In a sense, Pius XI was ultimately a pragmatic man, one who — ably assisted by Cardinals Gaspari and Eugenio Pacelli (the future Pius XII)—was able to settle “the Roman Question”: that is, he oversaw the creation of the Vatican City-State as we know it today and its independence from (but with continuing influence on) Italy. He broke with a half-century tradition and gave his “Urbi et Orbi” blessing from the loggia of St. Peter’s Basilica—thus presaging the day that the Pope would no longer be a “prisoner” of the Vatican.
Pius was the first pope to use radio and was not afraid of scientific advances—indeed he embraced them to the point of establishing the Pontifical Academy of Sciences in 1936, which admitted scientists from many different countries.
Pius, despite all his book-learning, was not one to back down from a fight and when it came to dealing with Adolf Hitler, who had in the meantime all but torn up the concordat Cardinal Pacelli had hammered out. He penned one of the most damning documents on Fascism/Nazism, “Mit brennender sorge” (“With Searing Anxiety”).

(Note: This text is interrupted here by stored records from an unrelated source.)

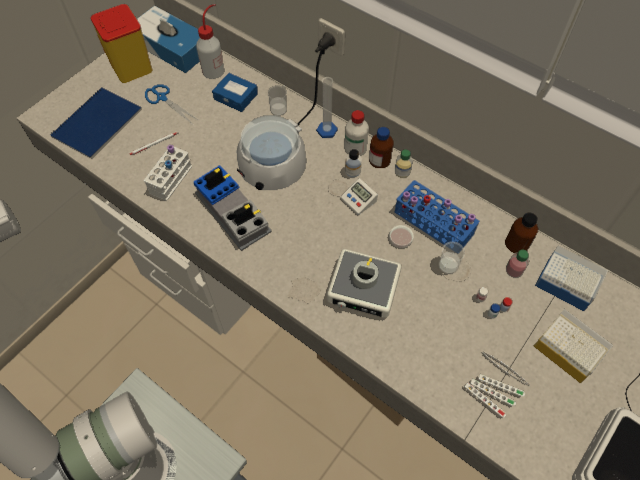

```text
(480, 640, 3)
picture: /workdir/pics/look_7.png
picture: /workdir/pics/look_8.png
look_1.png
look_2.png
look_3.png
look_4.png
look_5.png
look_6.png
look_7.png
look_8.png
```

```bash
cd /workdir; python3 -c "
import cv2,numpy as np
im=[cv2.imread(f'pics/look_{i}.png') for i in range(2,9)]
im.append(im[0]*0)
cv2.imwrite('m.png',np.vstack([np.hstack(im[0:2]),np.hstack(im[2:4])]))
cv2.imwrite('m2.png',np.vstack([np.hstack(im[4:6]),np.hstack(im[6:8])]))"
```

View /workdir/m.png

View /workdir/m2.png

Like Benedict XV, Pius was completely committed to the Church’s missionary activity, going so far as to require that every religious congregation engage in some sort of missionary work. He personally consecrated several native Chinese bishops in 1926, and then a native Japanese bishop the following year, along with native priests for India.

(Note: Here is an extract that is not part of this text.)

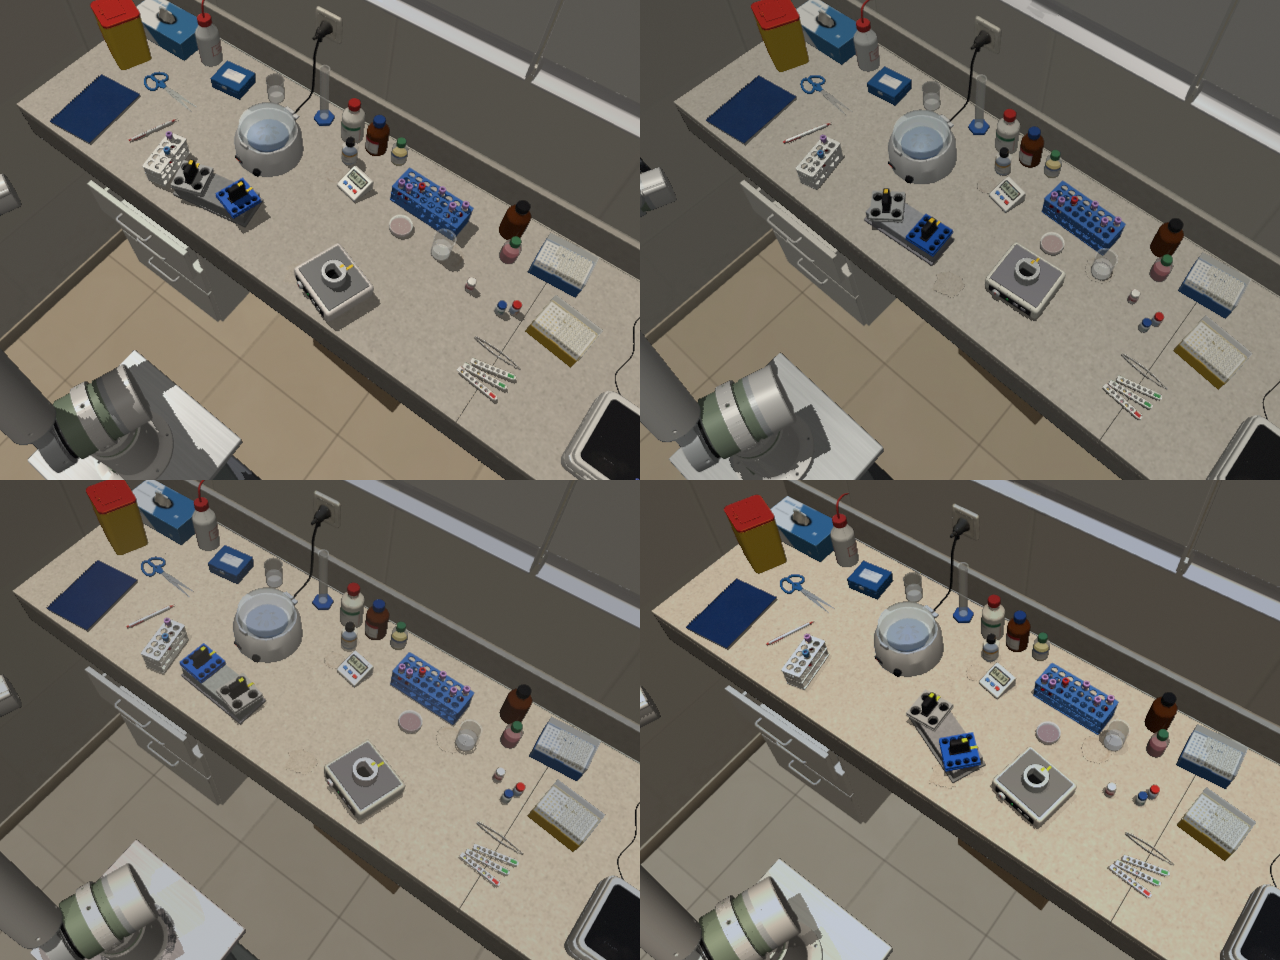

In sheer numbers Pius grew the Church from 9 million Catholics in missionary lands to 21 million at the time of his death.

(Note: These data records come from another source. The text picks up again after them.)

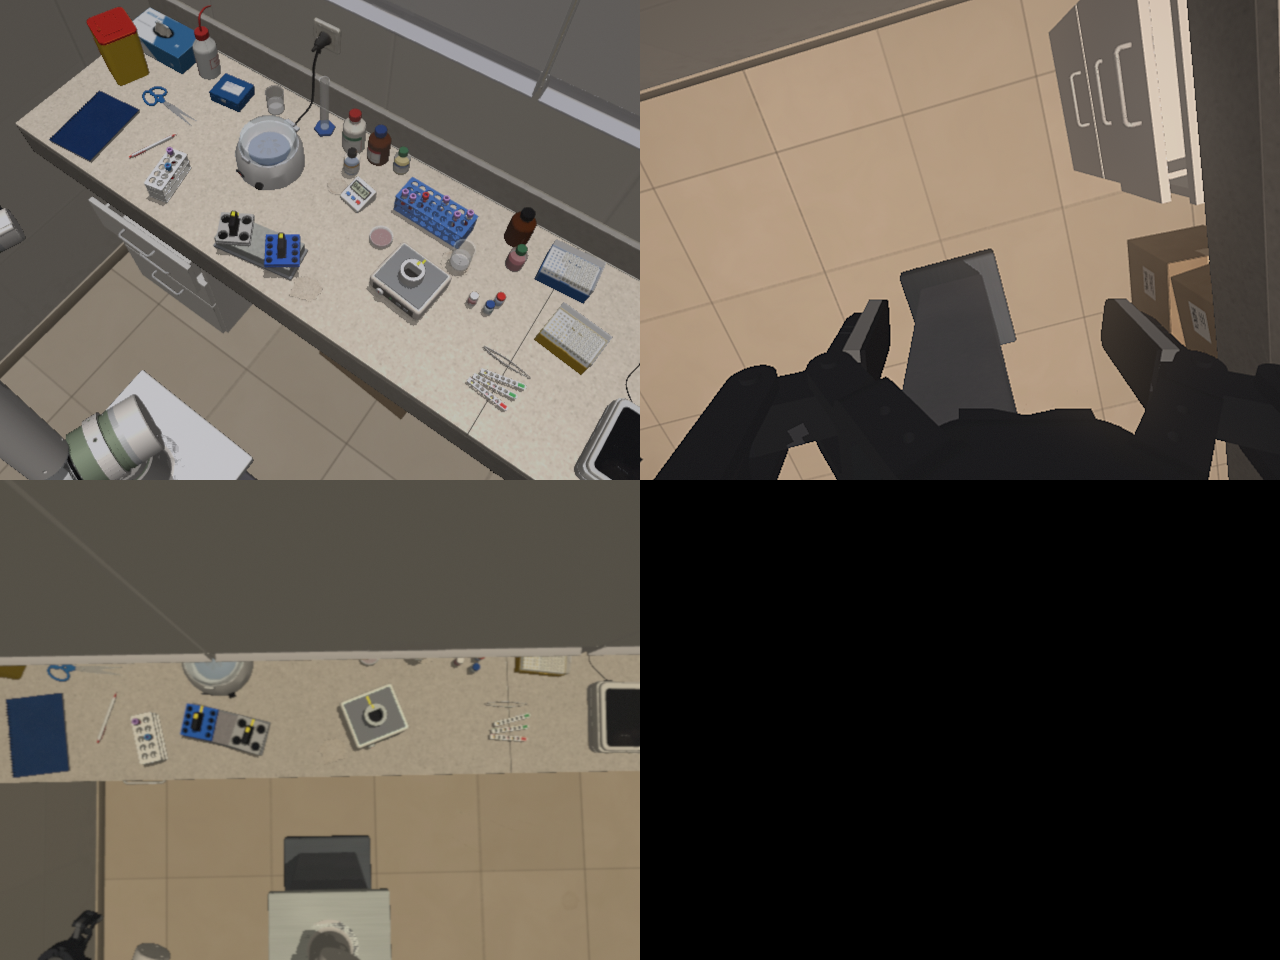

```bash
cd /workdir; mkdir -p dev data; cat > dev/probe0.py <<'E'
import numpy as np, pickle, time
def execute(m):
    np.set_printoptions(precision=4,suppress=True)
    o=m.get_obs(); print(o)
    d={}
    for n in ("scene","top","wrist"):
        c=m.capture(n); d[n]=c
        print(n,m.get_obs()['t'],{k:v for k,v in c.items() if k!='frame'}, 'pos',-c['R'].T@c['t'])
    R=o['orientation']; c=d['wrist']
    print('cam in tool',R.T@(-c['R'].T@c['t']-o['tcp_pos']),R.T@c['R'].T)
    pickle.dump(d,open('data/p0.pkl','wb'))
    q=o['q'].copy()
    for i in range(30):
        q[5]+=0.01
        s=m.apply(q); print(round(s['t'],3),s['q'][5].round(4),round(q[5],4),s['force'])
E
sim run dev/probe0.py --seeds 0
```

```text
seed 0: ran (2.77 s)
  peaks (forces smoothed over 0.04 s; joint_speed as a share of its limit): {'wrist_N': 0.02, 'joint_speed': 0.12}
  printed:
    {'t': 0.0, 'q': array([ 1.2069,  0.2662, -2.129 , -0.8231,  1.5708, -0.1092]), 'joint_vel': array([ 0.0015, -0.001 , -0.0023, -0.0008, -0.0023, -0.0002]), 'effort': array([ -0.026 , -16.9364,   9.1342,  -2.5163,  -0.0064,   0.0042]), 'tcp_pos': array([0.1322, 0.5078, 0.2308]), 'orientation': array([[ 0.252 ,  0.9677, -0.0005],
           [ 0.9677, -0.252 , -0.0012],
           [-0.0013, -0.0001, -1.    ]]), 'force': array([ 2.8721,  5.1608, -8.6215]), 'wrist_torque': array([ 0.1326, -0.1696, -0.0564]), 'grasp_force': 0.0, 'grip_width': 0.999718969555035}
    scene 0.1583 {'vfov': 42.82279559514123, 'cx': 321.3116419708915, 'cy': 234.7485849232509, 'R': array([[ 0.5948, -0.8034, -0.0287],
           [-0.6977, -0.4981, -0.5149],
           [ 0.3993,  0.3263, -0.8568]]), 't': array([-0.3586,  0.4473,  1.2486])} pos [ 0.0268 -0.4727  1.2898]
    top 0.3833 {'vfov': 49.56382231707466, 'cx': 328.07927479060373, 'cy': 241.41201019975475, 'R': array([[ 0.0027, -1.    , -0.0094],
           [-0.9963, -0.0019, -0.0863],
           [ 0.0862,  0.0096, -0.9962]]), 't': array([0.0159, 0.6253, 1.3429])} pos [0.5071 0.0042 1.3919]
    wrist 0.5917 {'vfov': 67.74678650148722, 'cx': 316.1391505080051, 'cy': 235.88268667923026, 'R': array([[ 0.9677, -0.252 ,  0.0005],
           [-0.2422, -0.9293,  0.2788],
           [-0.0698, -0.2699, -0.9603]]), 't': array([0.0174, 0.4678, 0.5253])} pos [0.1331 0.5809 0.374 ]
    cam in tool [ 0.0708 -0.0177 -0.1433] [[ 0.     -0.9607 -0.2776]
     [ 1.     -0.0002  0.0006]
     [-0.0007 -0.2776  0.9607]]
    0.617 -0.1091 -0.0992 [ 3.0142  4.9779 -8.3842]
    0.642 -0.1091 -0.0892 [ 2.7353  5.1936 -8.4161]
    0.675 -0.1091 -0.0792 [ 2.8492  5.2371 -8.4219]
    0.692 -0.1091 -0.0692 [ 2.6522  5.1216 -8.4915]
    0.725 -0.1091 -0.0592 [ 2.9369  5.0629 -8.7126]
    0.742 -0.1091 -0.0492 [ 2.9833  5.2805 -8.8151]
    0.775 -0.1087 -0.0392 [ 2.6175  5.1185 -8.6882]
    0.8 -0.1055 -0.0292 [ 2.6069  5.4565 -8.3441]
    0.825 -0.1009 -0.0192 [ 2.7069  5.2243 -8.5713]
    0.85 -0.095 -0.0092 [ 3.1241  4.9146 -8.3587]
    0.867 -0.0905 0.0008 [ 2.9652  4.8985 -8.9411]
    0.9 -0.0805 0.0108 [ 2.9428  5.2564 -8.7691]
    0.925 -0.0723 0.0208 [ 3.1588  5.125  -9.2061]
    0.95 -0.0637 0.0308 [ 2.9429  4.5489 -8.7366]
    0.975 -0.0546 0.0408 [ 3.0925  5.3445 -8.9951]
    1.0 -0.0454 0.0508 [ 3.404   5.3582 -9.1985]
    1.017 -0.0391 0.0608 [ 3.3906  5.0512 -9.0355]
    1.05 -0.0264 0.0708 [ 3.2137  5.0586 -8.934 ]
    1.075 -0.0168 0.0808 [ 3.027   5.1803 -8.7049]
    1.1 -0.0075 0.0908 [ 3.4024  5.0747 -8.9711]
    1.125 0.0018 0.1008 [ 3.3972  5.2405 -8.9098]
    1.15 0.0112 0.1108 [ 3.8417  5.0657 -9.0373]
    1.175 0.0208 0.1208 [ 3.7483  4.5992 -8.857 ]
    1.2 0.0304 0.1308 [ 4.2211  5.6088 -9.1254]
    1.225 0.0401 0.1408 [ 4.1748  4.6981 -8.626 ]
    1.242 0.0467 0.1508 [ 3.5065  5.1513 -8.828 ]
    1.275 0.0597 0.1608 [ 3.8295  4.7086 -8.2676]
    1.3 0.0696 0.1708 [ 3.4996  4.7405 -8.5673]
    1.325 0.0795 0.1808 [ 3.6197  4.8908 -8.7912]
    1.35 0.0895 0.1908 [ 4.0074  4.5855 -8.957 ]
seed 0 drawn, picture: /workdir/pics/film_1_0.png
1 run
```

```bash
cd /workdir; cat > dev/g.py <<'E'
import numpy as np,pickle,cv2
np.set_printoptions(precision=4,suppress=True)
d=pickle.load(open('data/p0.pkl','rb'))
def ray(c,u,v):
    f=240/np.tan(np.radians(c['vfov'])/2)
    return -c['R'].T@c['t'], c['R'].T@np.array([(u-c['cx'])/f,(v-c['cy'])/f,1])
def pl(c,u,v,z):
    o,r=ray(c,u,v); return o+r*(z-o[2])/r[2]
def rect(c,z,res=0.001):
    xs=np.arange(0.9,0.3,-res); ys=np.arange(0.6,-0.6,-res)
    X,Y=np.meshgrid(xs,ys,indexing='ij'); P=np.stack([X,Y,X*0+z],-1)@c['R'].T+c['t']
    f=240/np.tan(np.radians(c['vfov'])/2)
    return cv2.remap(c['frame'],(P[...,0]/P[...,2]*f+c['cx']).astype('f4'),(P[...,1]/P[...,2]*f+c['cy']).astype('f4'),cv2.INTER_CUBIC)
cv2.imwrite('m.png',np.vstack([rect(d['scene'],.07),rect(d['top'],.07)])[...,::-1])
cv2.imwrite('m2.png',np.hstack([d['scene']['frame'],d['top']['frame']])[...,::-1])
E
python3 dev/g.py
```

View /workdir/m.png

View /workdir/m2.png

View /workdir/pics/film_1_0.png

Church historian Eamon Duffy sums up Pius XI as having “Not a liberal bone in his body. He distrusted democratic politics as too weak to defend the religious truth which underlay all true human community. He thought the British Prime Minister, Neville Chamberlain feeble and smug and no match for the tyrannies he confronted [here, Pius was 100 percent right!]. He loathed the greed of Capitalist society, and thought that liberal capitalism shared with Communism a ‘satanic optimism’ about human progress.”
Pius was not only a man of his time, but a man ahead of his time—his views on both Communism and Capitalism (let alone Fascism)—were all shared by the future Pope St. John Paul II the Great.
Both Benedict XV and Pius XI may not be Saints—or even “Servants of God,” for that matter—but their pontificates surely paved the way for the many saintly popes who followed their Christ-like leads.